Dan kini dia kembali berhadapan dengan wanita itu, dipisah oleh meja dan mesin kasir. Tetap tak ada kata, hanya ucapan jumlah uang yang harus dia bayarkan untuk sekotak roti yang dibelinya. Dan pria itu harus puas karena memang sia-sia berharap lebih. Akhirnya ia keluar dari toko itu, dan berharap lain waktu akan mempunyai kesempatan lebih baik dari hari ini.
"Apa yang kau lakukan disini? Seharusnya kau jangan ke sini dulu, nanti dia bisa curiga", Rayyan menarik tangan In-ho yang baru keluar dan membawanya menjauh dari toko.
Yang ditarik kaget bukan main bahkan hampir saja dia tersandung kakinya sendiri. In-ho tak tahu saja kalau sedari tadi Rayyan sudah menunggunya di depan toko dengan gelisah.
"Aku cuma membeli roti", sahut In-ho sambil menunjukkan bungkusan berisi kotak roti pada Rayyan.
"Apa tidak ada toko roti lain yang bisa kau datangi? Dulu saat kau datang pertama kali, Eun-mi juga sudah curiga. Jadi kalau kau kembali ke sini sebelum kencan buta kalian, apa malah tidak semakin mencurigakan?", Rayyan bahkan meninggikan suaranya. Bukan bermaksud tidak sopan, tapi dia hanya panik.
"Apa salahnya? Aku menyukai roti kalian", In-ho berkilah tak mau kalah.
Rayyan hanya menampakkan tatapan gusar tanpa bicara.
"Baiklah.. Aku tak kan ke sini lagi sebelum kencan buta.

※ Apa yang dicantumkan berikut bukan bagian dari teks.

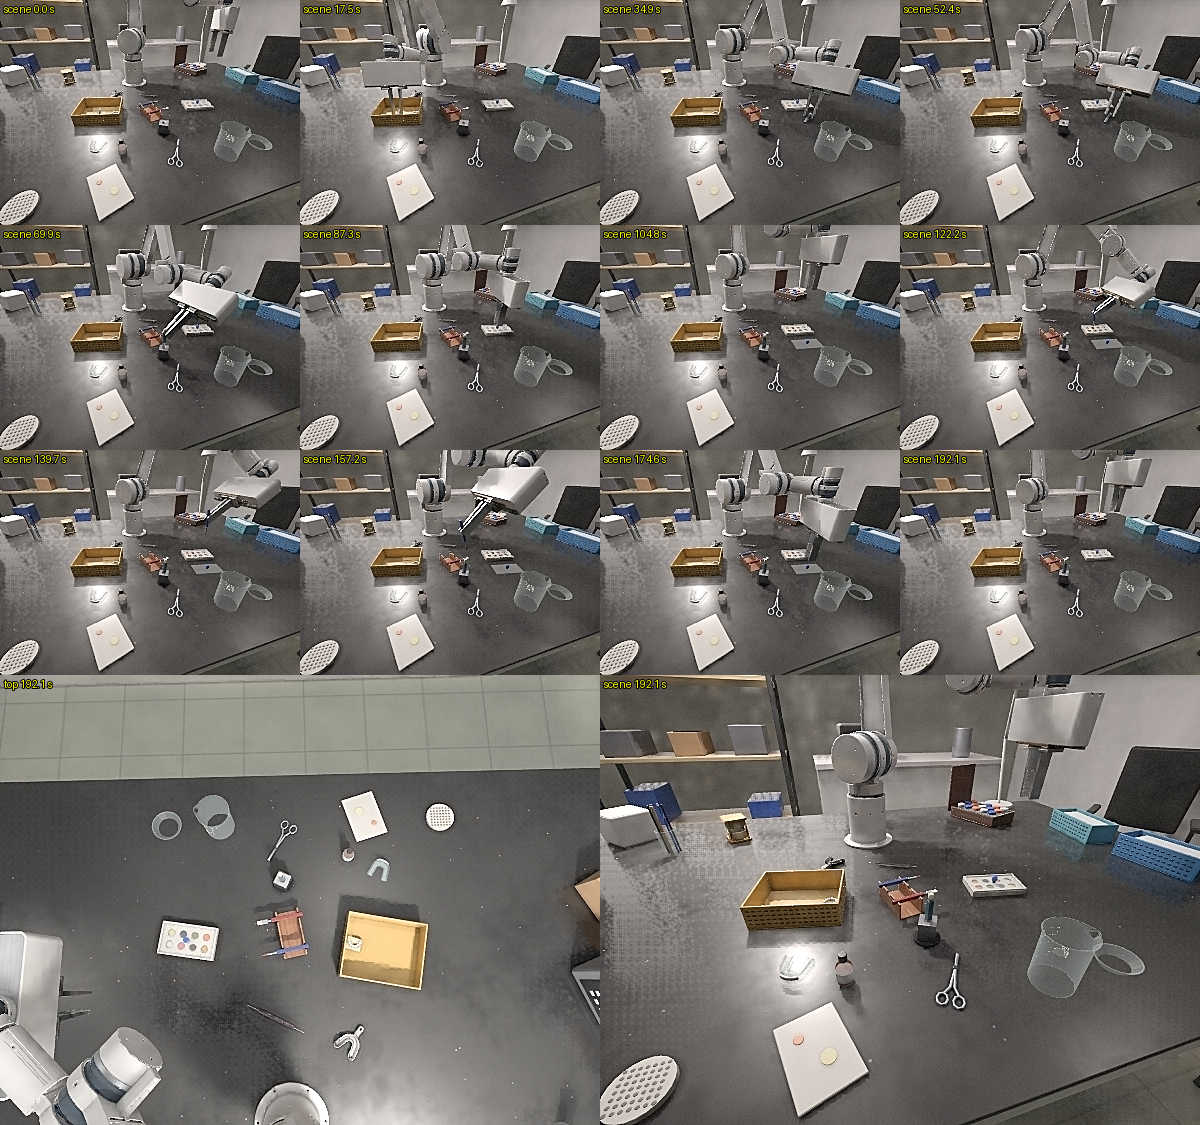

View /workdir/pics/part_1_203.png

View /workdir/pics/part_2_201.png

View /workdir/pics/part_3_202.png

Lagipula besok sudah jadwalnya, jadi setelah itu aku boleh ke sini semauku kan?", tanya In-ho tersenyum penuh harap.
Rayyan melengos.
"Ya..ya.. tentu saja. Bahkan kalau kalian jadi menikah, kau bisa makan roti dan kue di toko ini sepuasnya", Rayyan kemudian hendak meninggalkan In-ho yang hanya terkekeh.
"Sore ini jadi kan? Jadwalnya apa masih seperti kemarin?", tanya In-ho sambil melangkah mendekati mobilnya.
Rayyan berbalik sebentar lalu tersenyum mengangguk.
"Tentu saja, sampai bertemu di sana", sahutnya, kemudian mereka berpisah.